Un thriller catastrophe de Tatiana de Rosnay
publié le 3 juillet 2020 à 17h21

Empreinte des lieux, mémoire des murs, secrets et ambiance catastropha-survivaliste, avec un rien de Big Brother : pas de doute, on tient là un opus de Tatiana de Rosnay, super poids lourd en vente par millions au côté de qui tu sais, qui avait écrasé le milieu littéraire en 2007 avec le très fameux Elle s'appelait Sarah (2007), vendu à neuf millions d'exemplaires dans le monde et porté à l'écran en 2010.

Elle venait de découvrir, à près de 45 ans, «le douloureux épisode de la rafle du Vél d'Hiv», et s'était trouvée «effondrée par le destin tragique de ces 4 000 enfants juifs, dont la plupart étaient nés en France». Que là, on s'en va parler de la planète apparemment dans quelques années, avec du terrorisme, des catastrophes naturelles et, semble-t-il, la peste brune qui a envahi le monde.
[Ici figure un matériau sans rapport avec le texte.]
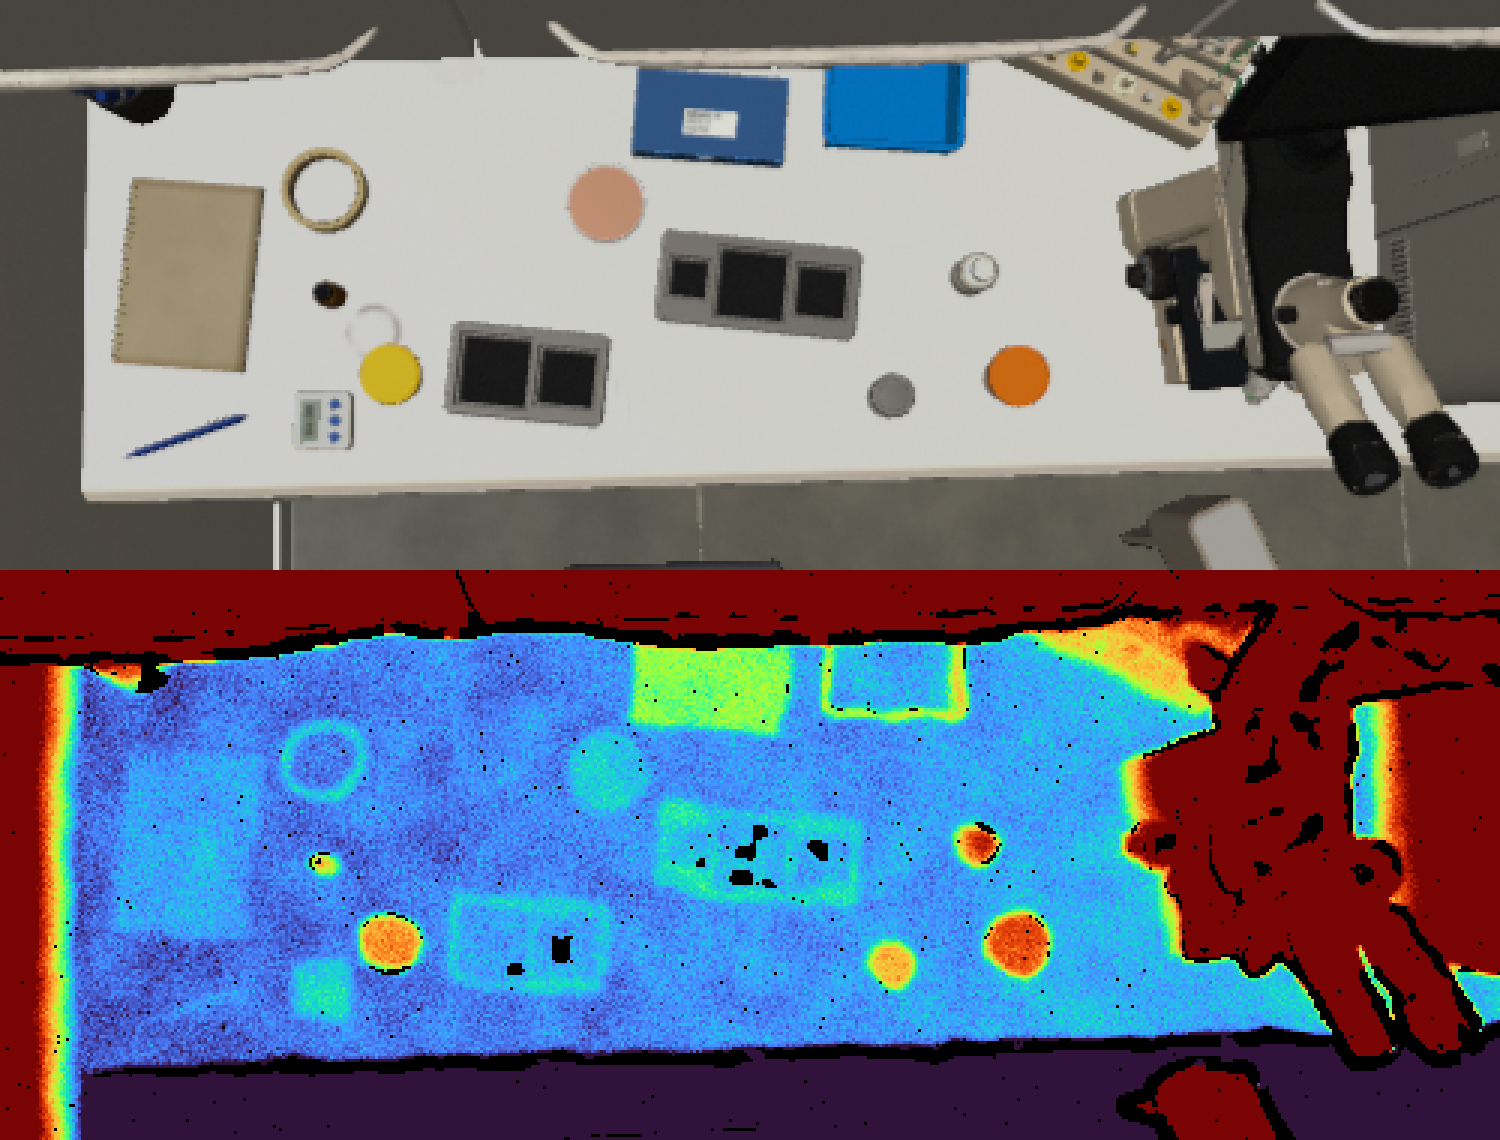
Bon.

Les Fleurs de l'ombre, donc, vient s'ajouter à la onzaine de romans publiés par l'auteure bilingue, comme la plupart de ses personnages (ainsi ce fut Kristin Scott Thomas, formidable actrice égarée dans Elle s'appelait Sarah, qui jouait le rôle principal /miroir), née en 1961. Celui-là aussi pourrait faire un blockbuster catastrophe, comme le dernier Sentinelle de la pluie, où on découvrait l'existence des crues, aurait pu (et dû ? Avec Jane Birkin en rôle-titre ?).

1 - OK Google, balance le pitch

Pour faire court, le personnage, auteure parfaitement bilingue (comme Beckett et Green un peu, tu vois l’idée ?) d’un roman à succès sur Virginia Woolf ET Romain Gary (suicidés tous les deux, importance de la chambre à soi, mémoire des murs, tout ça), quitte son mari (numéro 2) infidèle, se trouve une piaule dans une résidence reconstruite sur les ruines de l’apocalypse post-attentat contre la tour Eiffel, mais surveillée dans le cadre du programme CASA (m’en demande pas plus, j’ai rien compris), parle avec sa OK Google qui s’appelle Mrs Dalloway et l’auteure- personnage Clarissa, évidemment, si tu suis. Elle a des relations très fortes avec sa fille et sa petite-fille, un fils mort, un père super drôle mais vieux, a des caméras dans sa chambre, du coup ambiance thriller, mais quoi, mais qu’est-ce, qui est cette lectrice fan, les abeilles meurent, y a plus la mer au Pays basque, c’est un monde ça.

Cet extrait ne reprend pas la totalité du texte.